Aufbewahrungspflichten einhalten und gleichzeitig DSGVO-konform löschen – kein Widerspruch, sondern eine Frage der richtigen Archivierungsstrategie. Wie SAP ILM beide Anforderungen unter einen Hut bringt.


Revisionssichere SAP-Archivierung bedeutet, dass steuerlich und handelsrechtlich relevante Daten für die gesetzlich vorgeschriebene Dauer unveränderbar, vollständig und jederzeit lesbar aufbewahrt werden. Die zentralen Rechtsgrundlagen sind das HGB (§ 257), die AO (§ 147), die GoBD sowie die DSGVO. SAP ILM (Information Lifecycle Management) bildet alle vier Anforderungen in einem integrierten System ab: Aufbewahrung, Sperrung, Löschung und Nachweisführung.
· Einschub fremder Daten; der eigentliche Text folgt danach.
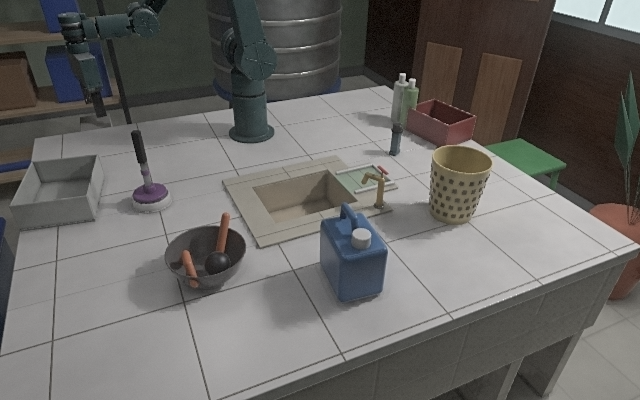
Der rechtliche Rahmen: Vier Regelwerke, ein Ziel

Wer SAP-Daten archiviert, bewegt sich in einem Spannungsfeld aus Aufbewahrungspflichten und Löschungsgeboten. Vier Regelwerke definieren den Rahmen:

HGB § 257 verpflichtet Kaufleute zur Aufbewahrung von Handelsbüchern, Jahresabschlüssen, Buchungsbelegen und Geschäftsbriefen. Die Fristen betragen sechs oder zehn Jahre, je nach Dokumentenart.
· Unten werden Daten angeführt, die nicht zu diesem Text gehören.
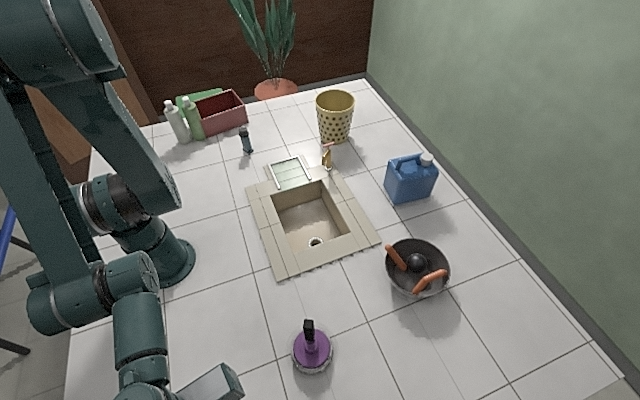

AO § 147 regelt die steuerliche Aufbewahrungspflicht. Seit 2025 gilt für Buchungsbelege wie Rechnungen und Kostennachweise eine Frist von acht Jahren (zuvor zehn Jahre, verkürzt durch das Wachstumschancengesetz). Handelsbücher und Jahresabschlüsse bleiben bei zehn Jahren.

GoBD (Grundsätze zur ordnungsmäßigen Führung und Aufbewahrung von Büchern, Aufzeichnungen und Unterlagen in elektronischer Form) definiert die technischen Anforderungen: Nachvollziehbarkeit, Unveränderbarkeit, Vollständigkeit und maschinelle Auswertbarkeit. Jede Archivierung muss GoBD-konform sein.

DSGVO fordert die Löschung personenbezogener Daten, sobald der Verarbeitungszweck entfällt. Während eine gesetzliche Aufbewahrungspflicht läuft, gilt sie als Rechtsgrundlage für die Speicherung. Nach Ablauf der Frist muss gelöscht werden – und zwar nachweisbar.


Aufbewahrungsfristen in der Übersicht

Die folgende Tabelle zeigt die wichtigsten Aufbewahrungsfristen für SAP-relevante Dokumente und Daten:

Dokumentenart

Frist

Rechtsgrundlage & Hinweis

Jahresabschlüsse, Eröffnungsbilanzen

10 Jahre

HGB § 257 Abs. 4, AO § 147 Abs. 3

Handelsbücher, Buchungssätze

10 Jahre

HGB § 257 Abs. 4, AO § 147 Abs. 3

Rechnungen, Buchungsbelege

8 Jahre

AO § 147 Abs. 3 (seit 2025 verkürzt von 10 auf 8 Jahre)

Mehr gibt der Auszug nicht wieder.